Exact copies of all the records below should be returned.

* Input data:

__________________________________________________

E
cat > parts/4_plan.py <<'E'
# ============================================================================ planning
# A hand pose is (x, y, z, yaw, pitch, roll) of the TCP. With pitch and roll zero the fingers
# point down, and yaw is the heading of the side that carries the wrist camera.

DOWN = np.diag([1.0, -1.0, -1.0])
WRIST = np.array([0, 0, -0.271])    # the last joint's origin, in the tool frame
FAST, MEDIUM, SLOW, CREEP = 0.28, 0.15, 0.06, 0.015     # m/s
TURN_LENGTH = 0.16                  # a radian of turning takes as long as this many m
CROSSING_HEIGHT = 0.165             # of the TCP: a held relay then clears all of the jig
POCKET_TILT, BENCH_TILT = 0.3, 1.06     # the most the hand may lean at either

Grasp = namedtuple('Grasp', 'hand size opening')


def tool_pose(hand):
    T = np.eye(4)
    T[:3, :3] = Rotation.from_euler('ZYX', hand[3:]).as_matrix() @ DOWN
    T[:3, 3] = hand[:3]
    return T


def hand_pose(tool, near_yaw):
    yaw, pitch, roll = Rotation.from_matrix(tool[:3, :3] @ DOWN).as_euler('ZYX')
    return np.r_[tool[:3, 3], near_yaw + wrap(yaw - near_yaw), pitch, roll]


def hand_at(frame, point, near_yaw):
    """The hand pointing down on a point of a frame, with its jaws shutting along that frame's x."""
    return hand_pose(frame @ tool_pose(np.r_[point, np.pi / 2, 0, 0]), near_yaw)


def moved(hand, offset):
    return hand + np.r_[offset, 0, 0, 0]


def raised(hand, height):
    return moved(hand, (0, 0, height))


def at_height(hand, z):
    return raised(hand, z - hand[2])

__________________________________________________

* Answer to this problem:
E
cat > parts/4_plan.py <<'E'
# ============================================================================ planning
# A hand pose is (x, y, z, yaw, pitch, roll) of the TCP. With pitch and roll zero the fingers
# point down, and yaw is the heading of the side that carries the wrist camera.

DOWN = np.diag([1.0, -1.0, -1.0])
WRIST = np.array([0, 0, -0.271])    # the last joint's origin, in the tool frame
FAST, MEDIUM, SLOW, CREEP = 0.28, 0.15, 0.06, 0.015     # m/s
TURN_LENGTH = 0.16                  # a radian of turning takes as long as this many m
CROSSING_HEIGHT = 0.165             # of the TCP: a held relay then clears all of the jig
POCKET_TILT, BENCH_TILT = 0.3, 1.06     # the most the hand may lean at either

Grasp = namedtuple('Grasp', 'hand size opening')


def tool_pose(hand):
    T = np.eye(4)
    T[:3, :3] = Rotation.from_euler('ZYX', hand[3:]).as_matrix() @ DOWN
    T[:3, 3] = hand[:3]
    return T


def hand_pose(tool, near_yaw):
    yaw, pitch, roll = Rotation.from_matrix(tool[:3, :3] @ DOWN).as_euler('ZYX')
    return np.r_[tool[:3, 3], near_yaw + wrap(yaw - near_yaw), pitch, roll]


def hand_at(frame, point, near_yaw):
    """The hand pointing down on a point of a frame, with its jaws shutting along that frame's x."""
    return hand_pose(frame @ tool_pose(np.r_[point, np.pi / 2, 0, 0]), near_yaw)


def moved(hand, offset):
    return hand + np.r_[offset, 0, 0, 0]


def raised(hand, height):
    return moved(hand, (0, 0, height))


def at_height(hand, z):
    return raised(hand, z - hand[2])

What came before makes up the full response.